Кажется, я позвал тебя. То есть произнести-то, может быть, ничего не удалось, но попробовал – наверняка. Значит, все-таки оставалась надежда за гранью надежды, что случившееся (не с тобой – со мной) каким-нибудь чудом еще может быть обратимо. Нужно было рассчитаться и с ней. Поэтому я позвал тебя. И сразу же наступила удивительная трезвость: только мелкую нервную дрожь в себе я не мог погасить, но в остальном – прекрасно понимал, что должен делать. Эта вроде бы и не свойственная мне расчетливость не изменила потом ни разу в те дни и провела до конца. Я не стыжусь ее. Не стыжусь, что не поднялось во мне сразу же черное горе, не затопило любые помыслы о себе самом; что ты, что я в конце концов были достаточно жжеными, чтобы понимать: выживание – дело серьезное. Я закрыл дверь, снял сумку и даже пальто аккуратно повесил на плечики, прежде чем войти в ванную.

Из крана хлестала тугая струя, кипяток, но закрыть не пришло в голову – потом милиция станет выяснять почему. Голый труп почти заполнял собой тесную, высохшую уже сидячую ванну. Руки лежали вверх разрезами. Их было три на левой: один выше локтя и два на запястье друг над другом; и на правой – два, на предплечье оба. Кромсал ты себя основательно. Разрезы расползлись, видимо от горячей воды, и стали теперь дырами сантиметров по десять; вскрытая вена болталась в пустоте внутри. Края их завернулись наружу и напоминали вареных кальмаров. Биковская одноразовая бритва тут же, в сгибе локтя.

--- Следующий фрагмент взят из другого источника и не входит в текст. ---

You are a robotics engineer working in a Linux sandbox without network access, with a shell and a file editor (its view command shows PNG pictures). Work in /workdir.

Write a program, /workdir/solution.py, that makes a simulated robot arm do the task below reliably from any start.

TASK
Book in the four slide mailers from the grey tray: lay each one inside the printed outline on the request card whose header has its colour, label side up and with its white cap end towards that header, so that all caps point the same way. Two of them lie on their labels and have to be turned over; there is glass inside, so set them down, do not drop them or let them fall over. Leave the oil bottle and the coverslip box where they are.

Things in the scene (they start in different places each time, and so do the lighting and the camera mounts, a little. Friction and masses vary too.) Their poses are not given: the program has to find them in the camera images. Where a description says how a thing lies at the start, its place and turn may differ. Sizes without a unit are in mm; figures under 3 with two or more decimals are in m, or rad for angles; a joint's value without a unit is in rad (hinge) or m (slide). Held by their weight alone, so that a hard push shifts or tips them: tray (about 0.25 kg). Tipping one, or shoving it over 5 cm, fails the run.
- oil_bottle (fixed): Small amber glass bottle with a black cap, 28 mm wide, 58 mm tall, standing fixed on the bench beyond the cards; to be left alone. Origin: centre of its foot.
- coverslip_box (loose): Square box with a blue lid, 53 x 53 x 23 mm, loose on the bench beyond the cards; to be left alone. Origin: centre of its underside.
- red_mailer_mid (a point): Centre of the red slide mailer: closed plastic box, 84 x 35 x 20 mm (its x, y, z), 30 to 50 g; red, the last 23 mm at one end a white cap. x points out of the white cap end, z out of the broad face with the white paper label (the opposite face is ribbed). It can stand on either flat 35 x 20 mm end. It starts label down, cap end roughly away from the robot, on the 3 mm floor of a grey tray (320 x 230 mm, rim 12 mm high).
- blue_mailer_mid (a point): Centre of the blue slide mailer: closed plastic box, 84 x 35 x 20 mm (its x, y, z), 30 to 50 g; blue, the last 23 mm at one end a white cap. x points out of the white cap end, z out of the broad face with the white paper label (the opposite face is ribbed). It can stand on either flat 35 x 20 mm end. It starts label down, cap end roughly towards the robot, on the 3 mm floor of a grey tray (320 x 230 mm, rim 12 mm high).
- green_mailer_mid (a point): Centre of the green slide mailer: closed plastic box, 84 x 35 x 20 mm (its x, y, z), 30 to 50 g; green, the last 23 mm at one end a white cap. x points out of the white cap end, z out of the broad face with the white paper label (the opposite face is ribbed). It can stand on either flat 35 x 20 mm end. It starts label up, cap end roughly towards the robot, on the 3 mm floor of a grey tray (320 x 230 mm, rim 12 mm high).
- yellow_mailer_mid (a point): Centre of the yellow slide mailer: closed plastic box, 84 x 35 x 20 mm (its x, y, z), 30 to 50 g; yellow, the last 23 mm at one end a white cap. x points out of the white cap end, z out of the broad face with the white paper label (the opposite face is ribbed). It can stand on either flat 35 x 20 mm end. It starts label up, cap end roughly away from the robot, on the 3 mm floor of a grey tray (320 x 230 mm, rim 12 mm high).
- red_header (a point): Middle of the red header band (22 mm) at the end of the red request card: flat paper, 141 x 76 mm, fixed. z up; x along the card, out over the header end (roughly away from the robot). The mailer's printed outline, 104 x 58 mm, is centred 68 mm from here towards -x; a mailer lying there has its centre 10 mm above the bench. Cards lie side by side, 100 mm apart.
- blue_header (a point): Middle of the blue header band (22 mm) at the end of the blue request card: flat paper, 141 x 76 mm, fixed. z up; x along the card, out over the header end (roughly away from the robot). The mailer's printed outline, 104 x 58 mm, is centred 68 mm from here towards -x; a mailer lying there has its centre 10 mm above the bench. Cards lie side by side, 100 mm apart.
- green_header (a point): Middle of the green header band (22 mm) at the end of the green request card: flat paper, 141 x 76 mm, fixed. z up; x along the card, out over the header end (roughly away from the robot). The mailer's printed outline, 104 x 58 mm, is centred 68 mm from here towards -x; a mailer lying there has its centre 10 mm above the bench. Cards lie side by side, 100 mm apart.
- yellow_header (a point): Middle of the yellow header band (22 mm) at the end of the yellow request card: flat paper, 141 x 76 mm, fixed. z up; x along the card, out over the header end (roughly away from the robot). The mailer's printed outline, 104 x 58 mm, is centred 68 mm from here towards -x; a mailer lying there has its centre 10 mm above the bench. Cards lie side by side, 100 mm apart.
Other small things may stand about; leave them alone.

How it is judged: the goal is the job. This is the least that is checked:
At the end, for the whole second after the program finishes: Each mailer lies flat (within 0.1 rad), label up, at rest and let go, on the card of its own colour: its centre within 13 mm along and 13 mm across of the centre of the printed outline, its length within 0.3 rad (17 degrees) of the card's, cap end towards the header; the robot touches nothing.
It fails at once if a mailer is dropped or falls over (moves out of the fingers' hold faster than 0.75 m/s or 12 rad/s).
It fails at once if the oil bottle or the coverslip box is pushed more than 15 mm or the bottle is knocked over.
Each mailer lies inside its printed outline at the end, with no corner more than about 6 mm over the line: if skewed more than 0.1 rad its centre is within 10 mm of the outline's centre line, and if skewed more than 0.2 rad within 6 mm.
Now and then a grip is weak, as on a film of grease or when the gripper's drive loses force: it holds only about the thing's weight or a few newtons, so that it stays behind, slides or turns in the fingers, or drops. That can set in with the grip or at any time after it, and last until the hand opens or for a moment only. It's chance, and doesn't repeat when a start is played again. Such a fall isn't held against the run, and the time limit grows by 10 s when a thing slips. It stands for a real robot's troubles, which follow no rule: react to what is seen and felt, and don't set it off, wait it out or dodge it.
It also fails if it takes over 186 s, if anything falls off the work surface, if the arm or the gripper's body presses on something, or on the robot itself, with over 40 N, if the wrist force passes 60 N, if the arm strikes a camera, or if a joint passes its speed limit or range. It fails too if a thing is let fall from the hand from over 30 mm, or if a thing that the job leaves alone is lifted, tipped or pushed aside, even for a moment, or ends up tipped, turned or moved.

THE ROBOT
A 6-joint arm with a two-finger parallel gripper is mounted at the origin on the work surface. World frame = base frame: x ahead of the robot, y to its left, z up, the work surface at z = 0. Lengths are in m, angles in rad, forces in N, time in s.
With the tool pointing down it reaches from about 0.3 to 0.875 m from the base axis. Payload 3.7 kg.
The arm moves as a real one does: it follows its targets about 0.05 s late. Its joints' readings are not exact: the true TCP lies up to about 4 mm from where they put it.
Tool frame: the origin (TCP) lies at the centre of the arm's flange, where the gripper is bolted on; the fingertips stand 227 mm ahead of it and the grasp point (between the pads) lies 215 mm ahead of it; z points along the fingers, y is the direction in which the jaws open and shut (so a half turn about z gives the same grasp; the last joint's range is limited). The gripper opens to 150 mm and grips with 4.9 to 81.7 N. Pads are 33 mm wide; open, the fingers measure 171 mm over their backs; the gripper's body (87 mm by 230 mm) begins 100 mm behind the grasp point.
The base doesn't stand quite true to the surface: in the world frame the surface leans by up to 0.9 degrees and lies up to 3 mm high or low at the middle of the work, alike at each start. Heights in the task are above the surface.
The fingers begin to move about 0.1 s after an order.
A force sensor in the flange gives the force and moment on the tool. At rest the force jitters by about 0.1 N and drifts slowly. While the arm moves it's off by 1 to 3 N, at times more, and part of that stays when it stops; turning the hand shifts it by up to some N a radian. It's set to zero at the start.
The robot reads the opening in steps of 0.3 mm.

Я ни о чем не думал, не позволял себе – мне другими вещами надо было заниматься, – но отгородиться от того, что распространял труп, все же не мог. Я чувствовал, что внутри, под его оболочкой, затаилось нечто непредставимо чужое, только мимикрирующее – до поры – под неподвижность. Казалось, что стоит напрячь глаза – и увидишь, как прет наружу из этих дыр нечто черное: поток, излучение черное и плотное. Уже все стены в квартире пропитались непроявленной, но ощутимо реальной угрозой, а здесь было ее так много, что едва удалось сдержаться, чтобы не броситься прочь, вон, за дверь, вниз по лестнице, куда угодно. Но я сейчас очень хорошо считал – каждое движение, до мелочи.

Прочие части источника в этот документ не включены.